Ma non tutti si rassegnano alla deportazione dei propri amici. Primo fra tutti il nipote adottivo del sindaco, Atari e i Pro-Dog, un gruppo clandestino di attivisti amici dei cani.

Atari parte alla ricerca di Spots, il suo “cane da difesa personale” al quale è affezionatissimo. Atterra sull’isola e fa immediatamente conoscenza con un gruppo di cinque cani che diverranno suoi compagni di ventura e che lo aiuteranno nella ricerca di Spots.
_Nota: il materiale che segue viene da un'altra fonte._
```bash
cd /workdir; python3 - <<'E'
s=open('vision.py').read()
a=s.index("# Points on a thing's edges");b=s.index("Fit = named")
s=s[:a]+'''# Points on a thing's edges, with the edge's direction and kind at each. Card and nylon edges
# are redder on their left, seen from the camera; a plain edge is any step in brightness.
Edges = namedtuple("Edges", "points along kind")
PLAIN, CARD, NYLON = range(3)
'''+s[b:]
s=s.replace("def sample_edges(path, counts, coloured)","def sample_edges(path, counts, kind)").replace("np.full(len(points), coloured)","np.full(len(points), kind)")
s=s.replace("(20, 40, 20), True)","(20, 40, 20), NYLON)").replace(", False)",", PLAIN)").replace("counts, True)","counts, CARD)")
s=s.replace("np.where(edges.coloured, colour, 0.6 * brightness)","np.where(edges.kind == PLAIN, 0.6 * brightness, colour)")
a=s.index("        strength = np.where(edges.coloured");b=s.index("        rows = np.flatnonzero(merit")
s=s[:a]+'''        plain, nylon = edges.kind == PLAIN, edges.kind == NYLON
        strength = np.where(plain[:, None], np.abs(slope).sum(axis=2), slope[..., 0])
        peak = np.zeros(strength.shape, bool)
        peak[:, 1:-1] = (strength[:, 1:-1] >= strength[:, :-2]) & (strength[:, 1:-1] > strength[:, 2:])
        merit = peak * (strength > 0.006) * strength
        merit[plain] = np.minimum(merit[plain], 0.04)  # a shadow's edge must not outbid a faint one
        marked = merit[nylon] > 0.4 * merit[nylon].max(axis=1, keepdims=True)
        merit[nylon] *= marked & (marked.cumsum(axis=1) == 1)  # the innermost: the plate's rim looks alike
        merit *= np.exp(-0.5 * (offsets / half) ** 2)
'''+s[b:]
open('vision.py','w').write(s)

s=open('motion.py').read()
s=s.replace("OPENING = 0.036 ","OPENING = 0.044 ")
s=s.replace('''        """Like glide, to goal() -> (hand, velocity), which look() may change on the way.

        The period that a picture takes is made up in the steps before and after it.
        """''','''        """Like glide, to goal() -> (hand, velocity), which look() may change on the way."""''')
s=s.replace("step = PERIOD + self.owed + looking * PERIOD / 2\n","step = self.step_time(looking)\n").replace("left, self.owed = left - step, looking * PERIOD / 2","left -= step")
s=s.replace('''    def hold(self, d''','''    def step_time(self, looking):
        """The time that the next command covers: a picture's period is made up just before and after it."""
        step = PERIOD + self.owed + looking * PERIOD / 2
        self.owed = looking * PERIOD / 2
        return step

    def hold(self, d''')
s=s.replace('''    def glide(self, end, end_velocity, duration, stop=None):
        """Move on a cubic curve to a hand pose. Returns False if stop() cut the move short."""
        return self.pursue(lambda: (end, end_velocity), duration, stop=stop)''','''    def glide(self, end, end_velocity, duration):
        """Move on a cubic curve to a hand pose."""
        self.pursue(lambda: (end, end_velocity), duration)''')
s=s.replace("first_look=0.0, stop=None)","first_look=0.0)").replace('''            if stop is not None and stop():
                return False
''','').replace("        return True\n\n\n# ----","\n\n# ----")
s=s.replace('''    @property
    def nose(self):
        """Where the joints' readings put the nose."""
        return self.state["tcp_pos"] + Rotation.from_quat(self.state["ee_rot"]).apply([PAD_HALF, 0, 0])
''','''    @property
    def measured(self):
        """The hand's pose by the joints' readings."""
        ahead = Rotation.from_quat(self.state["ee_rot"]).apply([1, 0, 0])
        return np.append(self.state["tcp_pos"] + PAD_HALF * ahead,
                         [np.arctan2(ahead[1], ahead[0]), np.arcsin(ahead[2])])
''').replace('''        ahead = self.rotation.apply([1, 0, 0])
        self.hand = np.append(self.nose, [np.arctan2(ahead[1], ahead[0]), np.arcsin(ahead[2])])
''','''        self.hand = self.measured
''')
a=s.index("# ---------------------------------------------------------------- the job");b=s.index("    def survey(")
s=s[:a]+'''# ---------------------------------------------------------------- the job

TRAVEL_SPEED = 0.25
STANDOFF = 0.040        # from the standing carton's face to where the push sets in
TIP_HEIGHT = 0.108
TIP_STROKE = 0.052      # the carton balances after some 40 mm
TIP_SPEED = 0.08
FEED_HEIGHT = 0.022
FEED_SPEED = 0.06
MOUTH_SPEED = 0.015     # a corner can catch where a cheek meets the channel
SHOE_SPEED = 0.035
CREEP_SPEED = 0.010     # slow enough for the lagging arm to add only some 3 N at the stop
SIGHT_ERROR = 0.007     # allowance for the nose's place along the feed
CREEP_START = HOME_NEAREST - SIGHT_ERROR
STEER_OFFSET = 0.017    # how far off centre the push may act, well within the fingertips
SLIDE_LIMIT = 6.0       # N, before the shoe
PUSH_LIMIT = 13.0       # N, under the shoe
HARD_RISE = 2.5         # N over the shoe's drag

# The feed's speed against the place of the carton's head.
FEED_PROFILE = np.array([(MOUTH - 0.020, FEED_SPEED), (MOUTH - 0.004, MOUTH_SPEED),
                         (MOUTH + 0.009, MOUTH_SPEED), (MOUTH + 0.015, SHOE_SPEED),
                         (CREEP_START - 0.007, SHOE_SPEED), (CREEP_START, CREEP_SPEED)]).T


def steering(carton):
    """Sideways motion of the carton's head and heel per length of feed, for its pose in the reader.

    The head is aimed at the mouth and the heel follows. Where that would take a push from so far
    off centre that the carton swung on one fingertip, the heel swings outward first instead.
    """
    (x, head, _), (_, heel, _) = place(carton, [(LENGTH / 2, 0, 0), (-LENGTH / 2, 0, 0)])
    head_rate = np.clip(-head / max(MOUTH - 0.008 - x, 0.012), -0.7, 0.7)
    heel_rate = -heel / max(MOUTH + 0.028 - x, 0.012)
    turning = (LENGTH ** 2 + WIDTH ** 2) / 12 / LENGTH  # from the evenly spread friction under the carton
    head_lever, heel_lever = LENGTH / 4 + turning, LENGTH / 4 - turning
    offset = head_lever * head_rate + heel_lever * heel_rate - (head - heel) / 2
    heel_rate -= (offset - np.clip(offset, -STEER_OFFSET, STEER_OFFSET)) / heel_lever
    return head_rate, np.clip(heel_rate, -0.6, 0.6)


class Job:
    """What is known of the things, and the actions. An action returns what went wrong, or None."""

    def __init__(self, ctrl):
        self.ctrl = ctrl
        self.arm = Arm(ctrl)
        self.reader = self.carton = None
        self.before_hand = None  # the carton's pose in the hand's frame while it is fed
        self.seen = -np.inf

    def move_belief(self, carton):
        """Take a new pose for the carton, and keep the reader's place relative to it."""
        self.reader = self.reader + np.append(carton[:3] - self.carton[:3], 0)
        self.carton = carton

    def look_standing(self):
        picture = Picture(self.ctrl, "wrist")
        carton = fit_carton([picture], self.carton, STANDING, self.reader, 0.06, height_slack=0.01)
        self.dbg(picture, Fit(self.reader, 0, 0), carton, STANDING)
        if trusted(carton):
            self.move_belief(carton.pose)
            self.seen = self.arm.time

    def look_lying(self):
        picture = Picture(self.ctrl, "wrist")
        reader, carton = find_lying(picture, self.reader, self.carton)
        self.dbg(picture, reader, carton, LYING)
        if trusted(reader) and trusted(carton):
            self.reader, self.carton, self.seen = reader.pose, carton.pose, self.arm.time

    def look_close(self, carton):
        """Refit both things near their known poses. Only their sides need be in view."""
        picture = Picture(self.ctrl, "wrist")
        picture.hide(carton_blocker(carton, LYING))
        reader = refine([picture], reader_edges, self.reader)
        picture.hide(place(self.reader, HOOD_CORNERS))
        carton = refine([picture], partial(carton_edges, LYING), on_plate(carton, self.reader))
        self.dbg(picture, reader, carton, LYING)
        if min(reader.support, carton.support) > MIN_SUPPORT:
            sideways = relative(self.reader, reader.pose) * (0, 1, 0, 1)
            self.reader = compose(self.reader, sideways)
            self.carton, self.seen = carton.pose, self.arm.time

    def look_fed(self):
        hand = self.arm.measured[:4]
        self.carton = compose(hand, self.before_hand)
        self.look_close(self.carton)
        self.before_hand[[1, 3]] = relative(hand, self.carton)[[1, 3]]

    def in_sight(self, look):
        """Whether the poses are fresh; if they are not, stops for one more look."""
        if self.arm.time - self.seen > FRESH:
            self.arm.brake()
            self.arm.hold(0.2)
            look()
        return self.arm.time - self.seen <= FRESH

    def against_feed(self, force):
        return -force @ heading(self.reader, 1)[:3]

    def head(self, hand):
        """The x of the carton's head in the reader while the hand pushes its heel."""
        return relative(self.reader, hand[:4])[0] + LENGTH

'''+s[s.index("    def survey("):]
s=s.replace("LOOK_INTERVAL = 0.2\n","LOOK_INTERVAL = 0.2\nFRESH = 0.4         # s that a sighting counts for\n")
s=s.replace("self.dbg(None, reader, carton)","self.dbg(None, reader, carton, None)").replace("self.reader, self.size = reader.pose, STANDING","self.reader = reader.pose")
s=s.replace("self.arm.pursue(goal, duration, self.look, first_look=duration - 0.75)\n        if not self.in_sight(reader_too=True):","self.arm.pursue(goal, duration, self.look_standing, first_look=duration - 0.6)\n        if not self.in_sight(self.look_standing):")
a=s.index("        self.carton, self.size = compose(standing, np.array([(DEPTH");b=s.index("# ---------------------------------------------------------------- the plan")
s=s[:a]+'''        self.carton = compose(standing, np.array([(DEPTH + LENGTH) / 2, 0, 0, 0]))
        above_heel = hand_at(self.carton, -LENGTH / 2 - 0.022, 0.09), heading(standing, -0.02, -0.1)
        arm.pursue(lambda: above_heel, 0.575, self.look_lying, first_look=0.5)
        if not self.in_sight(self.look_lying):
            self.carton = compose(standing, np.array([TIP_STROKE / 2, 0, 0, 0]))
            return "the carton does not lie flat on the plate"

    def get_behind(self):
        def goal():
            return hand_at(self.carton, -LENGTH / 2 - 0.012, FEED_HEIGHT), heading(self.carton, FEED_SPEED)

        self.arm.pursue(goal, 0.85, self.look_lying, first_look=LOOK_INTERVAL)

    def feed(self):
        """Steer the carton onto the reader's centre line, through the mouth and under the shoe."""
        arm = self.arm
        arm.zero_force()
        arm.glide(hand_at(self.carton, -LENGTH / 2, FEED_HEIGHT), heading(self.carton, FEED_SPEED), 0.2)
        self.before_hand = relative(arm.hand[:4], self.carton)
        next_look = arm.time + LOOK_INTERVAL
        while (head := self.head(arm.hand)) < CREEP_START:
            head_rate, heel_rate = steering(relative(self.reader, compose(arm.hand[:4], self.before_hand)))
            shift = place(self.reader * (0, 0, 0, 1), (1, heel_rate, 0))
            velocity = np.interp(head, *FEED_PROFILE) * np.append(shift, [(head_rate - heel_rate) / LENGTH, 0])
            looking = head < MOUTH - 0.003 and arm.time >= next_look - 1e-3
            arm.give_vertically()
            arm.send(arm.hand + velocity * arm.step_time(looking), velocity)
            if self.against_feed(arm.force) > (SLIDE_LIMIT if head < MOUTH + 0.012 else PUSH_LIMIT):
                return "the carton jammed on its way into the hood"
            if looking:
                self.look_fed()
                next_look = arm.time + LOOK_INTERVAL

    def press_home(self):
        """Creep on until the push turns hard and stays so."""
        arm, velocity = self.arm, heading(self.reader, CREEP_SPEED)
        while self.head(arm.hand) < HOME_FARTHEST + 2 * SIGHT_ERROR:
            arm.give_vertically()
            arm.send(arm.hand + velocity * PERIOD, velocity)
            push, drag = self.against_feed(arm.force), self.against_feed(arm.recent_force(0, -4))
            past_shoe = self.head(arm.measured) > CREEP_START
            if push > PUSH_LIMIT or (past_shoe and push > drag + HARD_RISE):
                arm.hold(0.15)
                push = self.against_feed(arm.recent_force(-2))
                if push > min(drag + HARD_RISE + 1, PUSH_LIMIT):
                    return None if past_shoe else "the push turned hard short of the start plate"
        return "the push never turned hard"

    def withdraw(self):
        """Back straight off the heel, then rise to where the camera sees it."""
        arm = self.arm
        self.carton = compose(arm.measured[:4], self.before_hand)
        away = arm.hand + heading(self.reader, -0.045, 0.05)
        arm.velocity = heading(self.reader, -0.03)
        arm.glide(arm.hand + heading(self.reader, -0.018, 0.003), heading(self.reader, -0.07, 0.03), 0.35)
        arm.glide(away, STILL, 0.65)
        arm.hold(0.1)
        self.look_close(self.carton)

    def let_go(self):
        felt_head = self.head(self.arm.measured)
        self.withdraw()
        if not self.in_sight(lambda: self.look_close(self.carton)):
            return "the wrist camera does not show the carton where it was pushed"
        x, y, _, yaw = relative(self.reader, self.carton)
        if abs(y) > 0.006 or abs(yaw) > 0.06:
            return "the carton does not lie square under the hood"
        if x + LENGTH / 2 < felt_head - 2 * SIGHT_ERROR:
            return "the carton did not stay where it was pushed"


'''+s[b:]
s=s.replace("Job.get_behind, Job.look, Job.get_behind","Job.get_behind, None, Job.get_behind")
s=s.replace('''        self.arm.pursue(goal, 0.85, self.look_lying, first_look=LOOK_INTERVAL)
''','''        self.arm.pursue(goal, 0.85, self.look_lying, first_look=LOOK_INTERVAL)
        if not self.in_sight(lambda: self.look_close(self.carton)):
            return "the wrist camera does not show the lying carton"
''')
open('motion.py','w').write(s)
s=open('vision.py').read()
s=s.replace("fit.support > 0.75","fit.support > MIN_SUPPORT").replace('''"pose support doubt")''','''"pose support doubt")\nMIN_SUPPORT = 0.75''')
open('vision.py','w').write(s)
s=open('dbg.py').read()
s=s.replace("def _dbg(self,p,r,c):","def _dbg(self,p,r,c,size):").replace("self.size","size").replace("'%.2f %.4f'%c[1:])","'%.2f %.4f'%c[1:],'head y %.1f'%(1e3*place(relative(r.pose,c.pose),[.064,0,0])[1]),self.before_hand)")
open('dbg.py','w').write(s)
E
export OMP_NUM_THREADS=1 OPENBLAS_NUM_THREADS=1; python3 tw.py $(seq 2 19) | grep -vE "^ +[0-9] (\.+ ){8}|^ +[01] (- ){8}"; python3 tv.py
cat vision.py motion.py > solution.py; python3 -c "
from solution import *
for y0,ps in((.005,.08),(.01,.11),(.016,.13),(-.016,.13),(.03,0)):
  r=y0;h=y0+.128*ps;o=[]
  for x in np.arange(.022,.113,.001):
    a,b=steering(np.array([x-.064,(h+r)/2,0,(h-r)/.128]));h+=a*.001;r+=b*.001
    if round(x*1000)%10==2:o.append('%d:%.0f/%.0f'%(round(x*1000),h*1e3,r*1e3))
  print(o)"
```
Atari verrà a conoscenza delle nefandezze perpetrate ai danni dei cani, finanche a vedere coi propri occhi un centro di sperimentazione animale di proprietà della famiglia Kobayashi e deciderà di ergersi a paladino della liberazione dei cani, accompagnato da un gruppo di cani che nel frattempo s’è fatto molto numeroso.

I sindaco intanto fa dichiarare morto Atari, imputandone l’uccisione ai cani, per fomentare ulteriormente la paura e l’odio tra la popolazione. Per questo inoltre decide di attuare una “soluzione finale” che porterebbe all’annientamento tutti i cani dell’isola (“Per il nostro e IL LORO BENE”).

Il finale ve lo lascio immaginare (evitando gli spoiler) o, nel caso lo vedeste al cinema, ve lo lascio gustare.

Il film è completamente realizzato in stop motion e tutti gli attori sono dei pupazzi. I cani sono rappresentati con le loro personalità più disparate, mossi da quella involontaria simpatia che solo chi li ama può capire.

Mi ha particolarmente colpito la rappresentazione del sindaco Kobayashi sui manifesti che ricorda moltissimo il grande fratello.

I dialoghi sono volutamente lasciati in giapponese per quasi tutti gli umani e in italiano (nel nostro doppiaggio) per quasi tutti i nostri amici a quattro zampe.
Il doppiaggio americano annovera degli attori famosissimi.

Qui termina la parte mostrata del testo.